LENSA, MAKASSAR — Peta persaingan menuju kursi Ketua DPC Partai Kebangkitan Bangsa (PKB) Makassar kian mengerucut jelang pelaksanaan Musyawarah Cabang (Muscab) yang dijadwalkan berlangsung pada 19 April 2026.
Dari sejumlah kandidat yang sempat mencuat, kini tersisa empat figur yang dinilai paling berpeluang memimpin partai di tingkat kota. Hal tersebut diungkapkan Juru Bicara Tim Lima PKB Sulsel, Wawan Mattaliu.
“Ada sampai enam, tapi empat yang leading. Ada Pak Ketua, Pak Sek, Basdir dan Zulhajar,” ujar Wawan.
Sosok “Pak Ketua” merujuk pada petahana Fauzi Andi Wawo, sementara “Pak Sek” adalah Sekretaris DPC PKB Makassar, Andi Makmur Burhanuddin. Keduanya diprediksi bakal menjadi pesaing kuat bersama dua kandidat lainnya dalam perebutan kursi ketua.

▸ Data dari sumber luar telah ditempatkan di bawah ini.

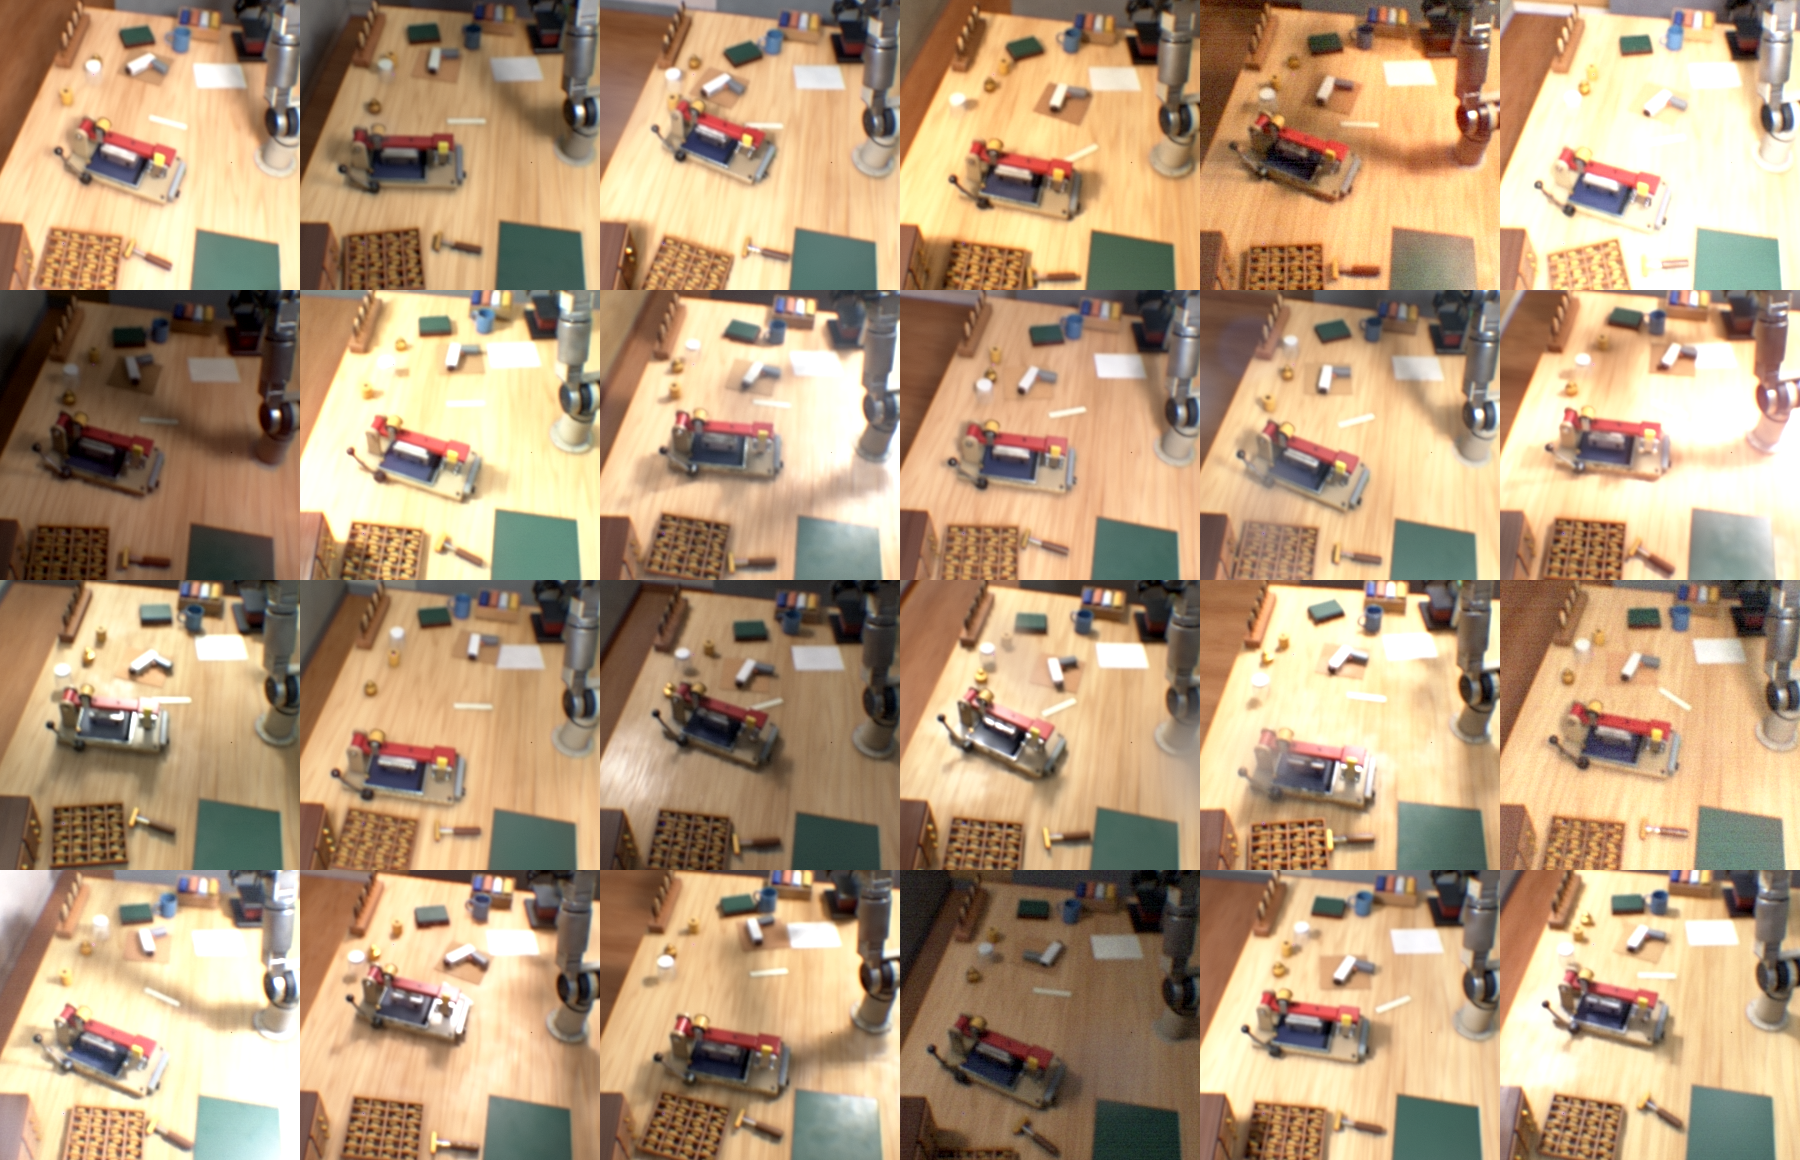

Meski dinamika di tingkat daerah semakin mengerucut, penentuan akhir tetap berada di tangan Dewan Pengurus Pusat (DPP) PKB. Wawan menegaskan, keputusan final terkait ketua DPC sepenuhnya menjadi kewenangan DPP.

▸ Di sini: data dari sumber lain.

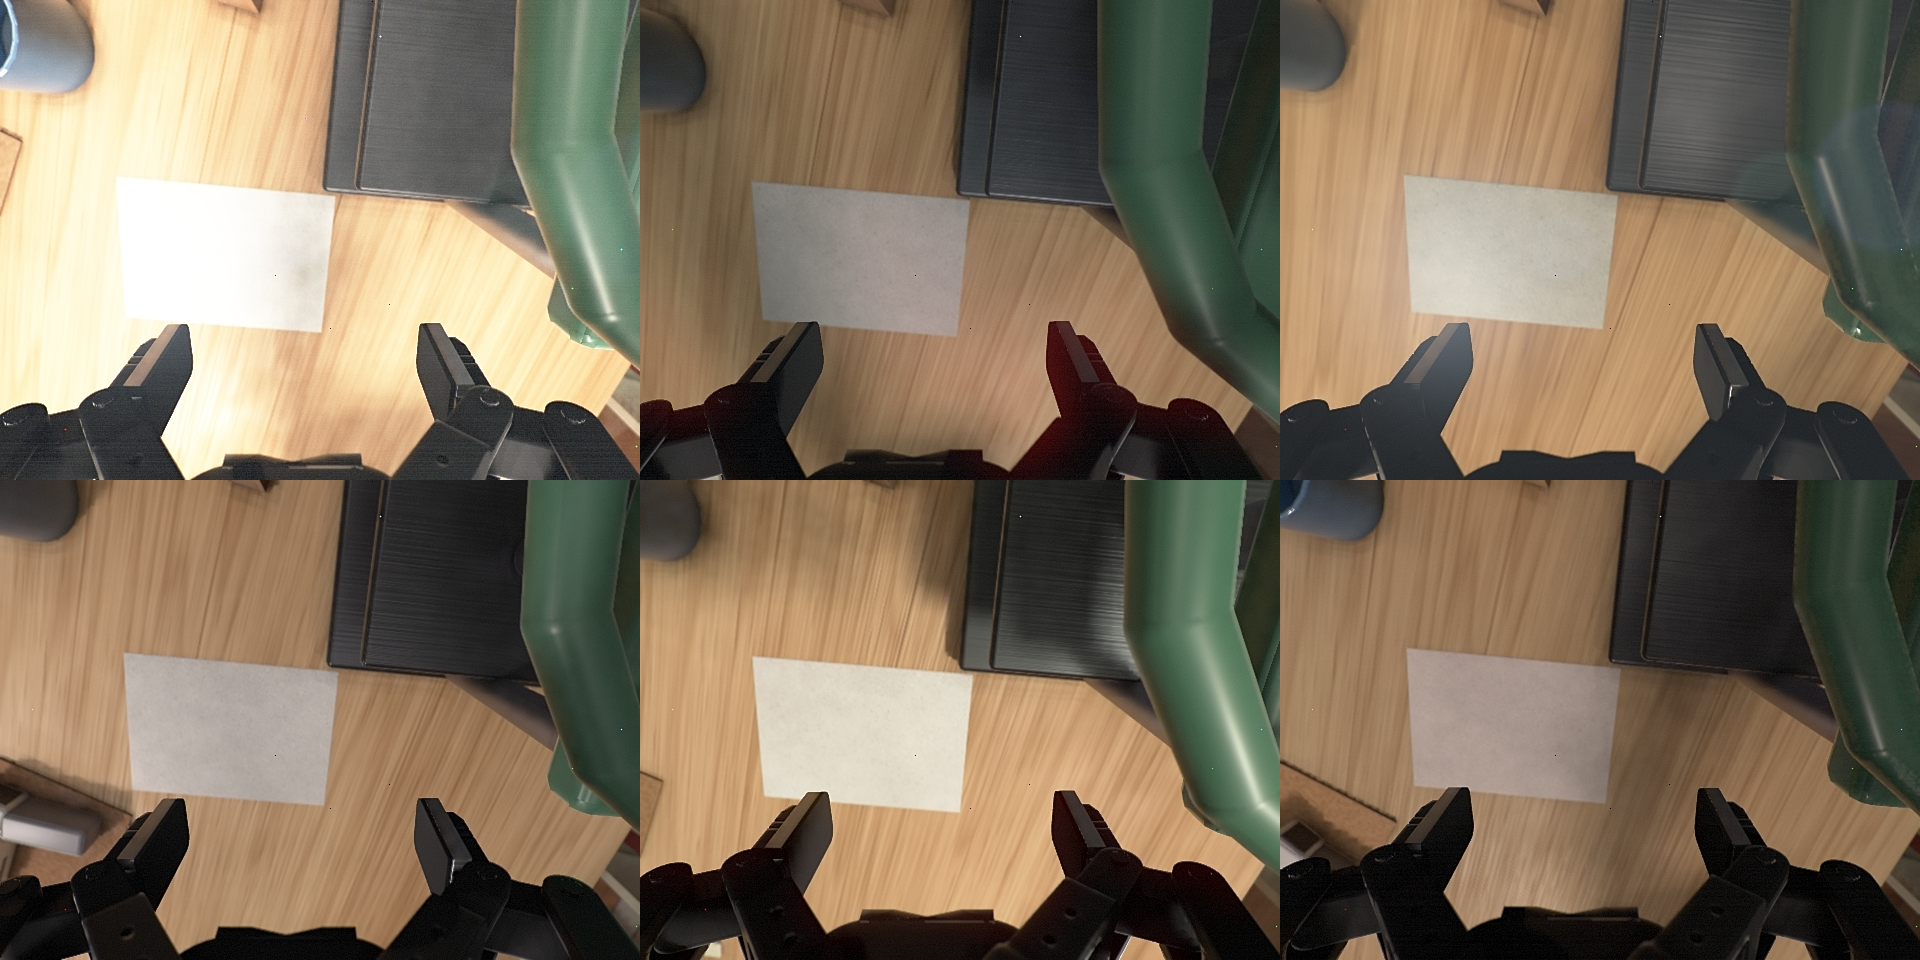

Sebelum penetapan, para kandidat diwajibkan mengikuti tahapan Uji Kompetensi dan Kemampuan (UKK) sebagai bagian dari proses seleksi.
“UKK 1 ini dilakukan pihak eksternal seperti tes psikologi dan lainnya. UKK 2 oleh DPP. Jadi sepenuhnya penentuan ketua ditetapkan DPP,” jelasnya.

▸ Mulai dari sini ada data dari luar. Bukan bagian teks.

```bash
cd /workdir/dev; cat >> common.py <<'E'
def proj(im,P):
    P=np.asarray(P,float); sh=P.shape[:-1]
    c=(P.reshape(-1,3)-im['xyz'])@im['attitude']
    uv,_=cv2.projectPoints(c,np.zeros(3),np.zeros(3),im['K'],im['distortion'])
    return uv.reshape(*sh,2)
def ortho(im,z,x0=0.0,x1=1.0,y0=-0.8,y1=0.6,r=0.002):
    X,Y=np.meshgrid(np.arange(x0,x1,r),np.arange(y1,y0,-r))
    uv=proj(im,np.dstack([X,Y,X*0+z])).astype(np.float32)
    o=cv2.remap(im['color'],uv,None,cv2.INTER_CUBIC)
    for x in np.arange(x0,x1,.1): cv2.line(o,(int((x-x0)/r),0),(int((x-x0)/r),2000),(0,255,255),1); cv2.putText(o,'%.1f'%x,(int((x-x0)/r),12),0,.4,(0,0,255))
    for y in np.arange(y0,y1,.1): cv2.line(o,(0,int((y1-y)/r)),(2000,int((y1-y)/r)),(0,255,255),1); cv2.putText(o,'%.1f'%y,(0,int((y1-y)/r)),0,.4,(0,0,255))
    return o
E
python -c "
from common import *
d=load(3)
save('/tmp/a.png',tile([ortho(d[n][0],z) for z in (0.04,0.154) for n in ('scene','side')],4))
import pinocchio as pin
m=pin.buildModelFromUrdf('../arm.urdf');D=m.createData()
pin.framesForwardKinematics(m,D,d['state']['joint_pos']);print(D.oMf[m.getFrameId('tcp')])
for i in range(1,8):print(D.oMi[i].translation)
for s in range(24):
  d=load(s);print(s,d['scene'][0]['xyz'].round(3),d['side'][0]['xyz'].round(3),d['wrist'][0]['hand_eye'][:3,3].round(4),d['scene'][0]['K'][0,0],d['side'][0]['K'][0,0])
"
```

Di sisi lain, kesiapan pelaksanaan Muscab terus dimatangkan oleh panitia. Sekretaris DPC PKB Makassar, Andi Makmur Burhanuddin memastikan seluruh tahapan teknis mulai dipersiapkan.
“Insyaallah 19 April, persiapan sudah mulai dilakukan,” ujarnya.
Sebagai bagian dari agenda konsolidasi partai, Muscab PKB dijadwalkan berlangsung serentak di sejumlah daerah di Sulawesi Selatan pada 8 hingga 20 April 2026. Selain Makassar, sejumlah daerah lain seperti Palopo, Bone, Pinrang, Parepare, dan Bulukumba juga akan menggelar agenda serupa.
Muscab ini diharapkan menjadi momentum penting dalam memperkuat konsolidasi internal partai sekaligus menentukan arah kepemimpinan PKB ke depan di tingkat daerah.